Pemerintah benar-benar menerapkan kebijakan baru untuk mengatasi tingginya harga daging sapi di dalam negeri, yakni membuka impor daging kerbau dari India, negara yang belum bebas penyakit mulut dan kuku (PMK).
Daging kerbau impor itu sejak awal September ini mulai membanjiri pasaran di dalam negeri setelah Perum Bulog, yang ditunjuk pemerintah, merealisasikan izin impor 10.000 ton daging kerbau dari India.
“Daging kerbau ini dikirim secara bertahap. Sebelum September selesai, sudah masuk semua (dagingnya),” kata Direktur Utama Perum Bulog Djarot Kusumayakti.
Hingga Selasa (13/9), impor daging kerbau yang telah masuk mencapai 5.300 ton, di mana 1.400 ton telah selesai diperiksa oleh karantina, dan 1.500 ton telah lolos persyaratan SPS (Sanitary dan Phytosanitary). “Di pelabuhan mungkin ada sekitar 2.000, sisanya di gudang masih proses verifikasi karantina,” ucap Djarot, pekan lalu.
Menurutnya, daging kerbau adalah alternatif bahan pangan dari daging sapi yang saat ini harganya tinggi. Apalagi, daging kerbau memiliki zat besi yang lebih tinggi dari daging lainnya. Selain itu, dari segi protein, daging kerbau lebih unggul bila dibandingkan dengan protein yang didapat dalam daging sapi. Bahkan, menurut beberapa penelitian, lemak yang terdapat pada daging kerbau tidak sebanyak daging sapi.

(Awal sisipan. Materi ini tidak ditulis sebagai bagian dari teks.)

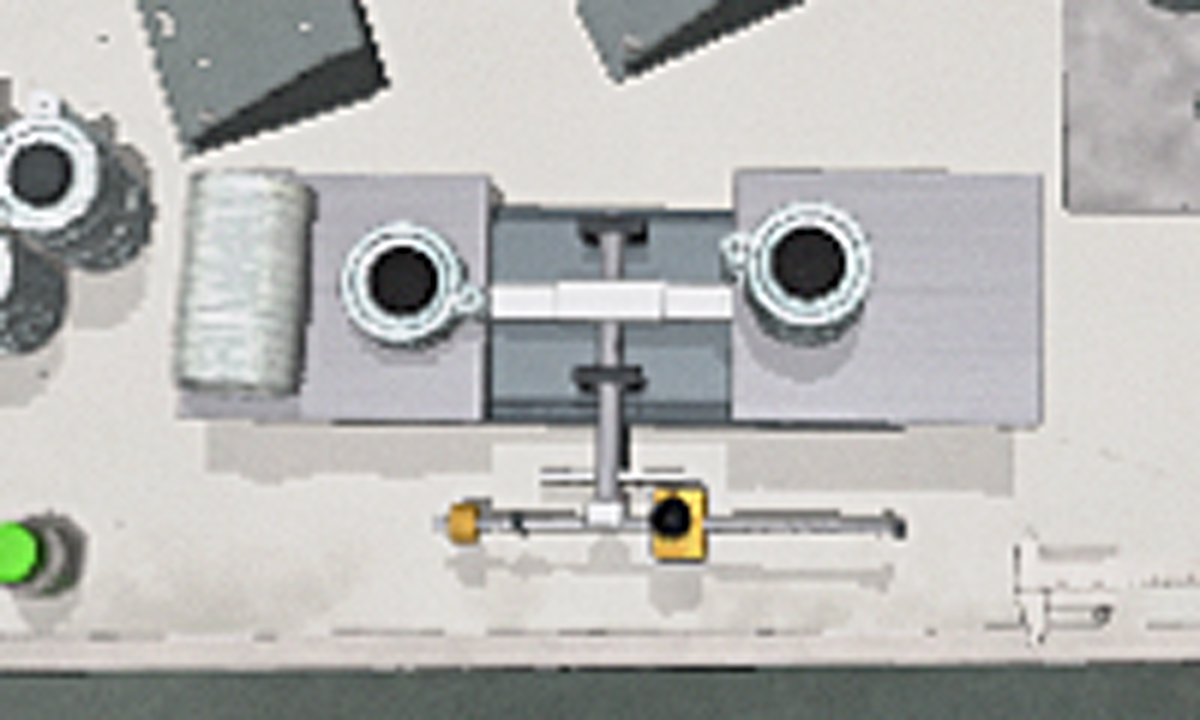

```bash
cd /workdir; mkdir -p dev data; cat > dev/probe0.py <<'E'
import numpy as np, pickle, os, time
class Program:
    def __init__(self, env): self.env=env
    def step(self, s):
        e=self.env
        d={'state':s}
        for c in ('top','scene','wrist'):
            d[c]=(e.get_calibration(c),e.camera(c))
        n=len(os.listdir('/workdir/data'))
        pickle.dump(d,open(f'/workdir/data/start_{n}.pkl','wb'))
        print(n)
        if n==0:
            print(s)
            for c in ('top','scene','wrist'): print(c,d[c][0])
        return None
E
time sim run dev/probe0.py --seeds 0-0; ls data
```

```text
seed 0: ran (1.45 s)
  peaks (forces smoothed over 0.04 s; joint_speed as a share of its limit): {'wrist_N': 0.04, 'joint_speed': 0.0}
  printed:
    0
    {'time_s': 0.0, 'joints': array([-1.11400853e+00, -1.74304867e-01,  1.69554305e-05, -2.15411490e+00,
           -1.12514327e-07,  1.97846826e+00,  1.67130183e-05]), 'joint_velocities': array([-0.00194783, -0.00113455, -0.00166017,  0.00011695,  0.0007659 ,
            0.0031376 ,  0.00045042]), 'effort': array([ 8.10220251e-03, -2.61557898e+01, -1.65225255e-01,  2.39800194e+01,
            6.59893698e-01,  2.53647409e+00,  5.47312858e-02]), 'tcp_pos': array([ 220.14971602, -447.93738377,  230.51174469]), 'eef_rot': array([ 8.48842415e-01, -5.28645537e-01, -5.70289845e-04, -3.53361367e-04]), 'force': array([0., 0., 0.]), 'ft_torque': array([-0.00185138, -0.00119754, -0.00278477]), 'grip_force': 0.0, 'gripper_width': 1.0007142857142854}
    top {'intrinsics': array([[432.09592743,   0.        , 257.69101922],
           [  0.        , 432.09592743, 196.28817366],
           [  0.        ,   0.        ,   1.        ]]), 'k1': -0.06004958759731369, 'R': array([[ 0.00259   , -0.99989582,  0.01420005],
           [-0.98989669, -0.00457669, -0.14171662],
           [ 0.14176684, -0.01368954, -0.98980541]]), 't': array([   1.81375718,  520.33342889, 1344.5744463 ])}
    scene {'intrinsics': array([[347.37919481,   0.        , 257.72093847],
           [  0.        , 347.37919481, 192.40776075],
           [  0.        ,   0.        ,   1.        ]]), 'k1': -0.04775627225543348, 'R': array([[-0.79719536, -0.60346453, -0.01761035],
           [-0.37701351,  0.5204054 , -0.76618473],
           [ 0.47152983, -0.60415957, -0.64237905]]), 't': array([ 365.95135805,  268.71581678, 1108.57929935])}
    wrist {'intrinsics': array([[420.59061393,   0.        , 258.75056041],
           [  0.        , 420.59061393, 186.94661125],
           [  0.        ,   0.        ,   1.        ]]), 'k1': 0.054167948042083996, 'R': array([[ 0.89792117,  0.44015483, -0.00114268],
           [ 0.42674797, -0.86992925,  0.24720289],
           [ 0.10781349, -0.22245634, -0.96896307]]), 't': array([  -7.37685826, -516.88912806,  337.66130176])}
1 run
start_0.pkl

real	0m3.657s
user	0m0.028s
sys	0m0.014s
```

Djarot mengatakan, setelah 10.000 ton daging kerbau masuk ke Indonesia pada bulan September ini, Perum Bulog juga mendapatkan tambahan dari pemeritah untuk mengimpor 60.000 ton daging kerbau. Komoditas pangan itu akan masuk ke Indonesia pada periode Oktober hingga Desember 2016.

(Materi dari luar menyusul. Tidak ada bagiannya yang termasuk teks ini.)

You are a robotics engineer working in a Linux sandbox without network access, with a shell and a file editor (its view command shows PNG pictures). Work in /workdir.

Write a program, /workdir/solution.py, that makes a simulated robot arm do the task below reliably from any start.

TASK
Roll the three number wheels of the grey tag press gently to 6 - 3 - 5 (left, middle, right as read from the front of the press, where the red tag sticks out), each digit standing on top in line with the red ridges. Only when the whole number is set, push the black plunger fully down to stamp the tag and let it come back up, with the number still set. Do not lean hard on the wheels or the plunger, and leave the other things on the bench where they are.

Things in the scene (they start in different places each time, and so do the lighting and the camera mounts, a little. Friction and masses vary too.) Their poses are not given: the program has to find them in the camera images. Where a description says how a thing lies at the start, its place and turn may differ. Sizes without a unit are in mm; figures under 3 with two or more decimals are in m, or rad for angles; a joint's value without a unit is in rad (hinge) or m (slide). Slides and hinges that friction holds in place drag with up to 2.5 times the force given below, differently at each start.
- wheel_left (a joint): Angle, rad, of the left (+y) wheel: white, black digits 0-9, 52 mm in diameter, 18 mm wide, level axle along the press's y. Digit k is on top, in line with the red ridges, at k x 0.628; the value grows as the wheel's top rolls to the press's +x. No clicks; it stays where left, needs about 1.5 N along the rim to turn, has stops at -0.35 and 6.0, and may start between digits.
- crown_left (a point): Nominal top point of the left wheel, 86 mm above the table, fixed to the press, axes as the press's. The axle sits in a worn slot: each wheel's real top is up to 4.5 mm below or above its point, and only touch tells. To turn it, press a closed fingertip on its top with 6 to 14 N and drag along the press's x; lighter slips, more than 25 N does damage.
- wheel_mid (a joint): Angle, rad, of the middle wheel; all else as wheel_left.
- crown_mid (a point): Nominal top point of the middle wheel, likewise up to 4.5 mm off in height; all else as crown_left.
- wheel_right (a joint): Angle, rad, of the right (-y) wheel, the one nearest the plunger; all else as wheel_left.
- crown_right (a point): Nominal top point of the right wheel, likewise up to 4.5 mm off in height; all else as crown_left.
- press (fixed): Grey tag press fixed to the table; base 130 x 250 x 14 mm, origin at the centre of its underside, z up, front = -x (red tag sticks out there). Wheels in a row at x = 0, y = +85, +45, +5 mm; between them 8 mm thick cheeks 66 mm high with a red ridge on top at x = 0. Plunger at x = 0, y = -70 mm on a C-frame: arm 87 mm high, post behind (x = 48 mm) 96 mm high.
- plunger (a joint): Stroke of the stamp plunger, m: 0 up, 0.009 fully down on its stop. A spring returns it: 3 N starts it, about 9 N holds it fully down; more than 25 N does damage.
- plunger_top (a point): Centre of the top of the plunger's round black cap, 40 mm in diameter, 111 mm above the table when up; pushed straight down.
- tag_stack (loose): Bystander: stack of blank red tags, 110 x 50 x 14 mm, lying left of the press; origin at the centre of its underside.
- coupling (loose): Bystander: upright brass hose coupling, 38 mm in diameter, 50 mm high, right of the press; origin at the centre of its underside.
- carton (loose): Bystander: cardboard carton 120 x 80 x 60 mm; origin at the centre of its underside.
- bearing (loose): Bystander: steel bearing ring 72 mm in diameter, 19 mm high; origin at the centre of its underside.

Djarot menyatakan, alasan Bulog mengimpor daging kerbau dari India dikarenakan negara tersebut memiliki populasi kerbau terbesar di dunia. Selain itu, kerbau di India sebagian besar diperuntukkan sebagai penghasil susu dan daging. “Jadi, bukan kerbau pekerja.”
Kerbau di India pun dikenal memiliki perawatan, populasi, dan kesehatan yang memadai. ”Harganya juga lebih murah,” ujar Djarot.
Jika dibandingkan dengan harga daging sapi di pasaran yang kini masih berada di atas Rp110.000/kg, harga daging kerbau memang jauh lebih murah. Harga daging kerbau dipatok Perum Bulog sebesar Rp65.000/kg di tingkat konsumen. “Untuk tingkat pengecer, kami mematok harga sebesar Rp60.000/kg-nya,” tuturnya.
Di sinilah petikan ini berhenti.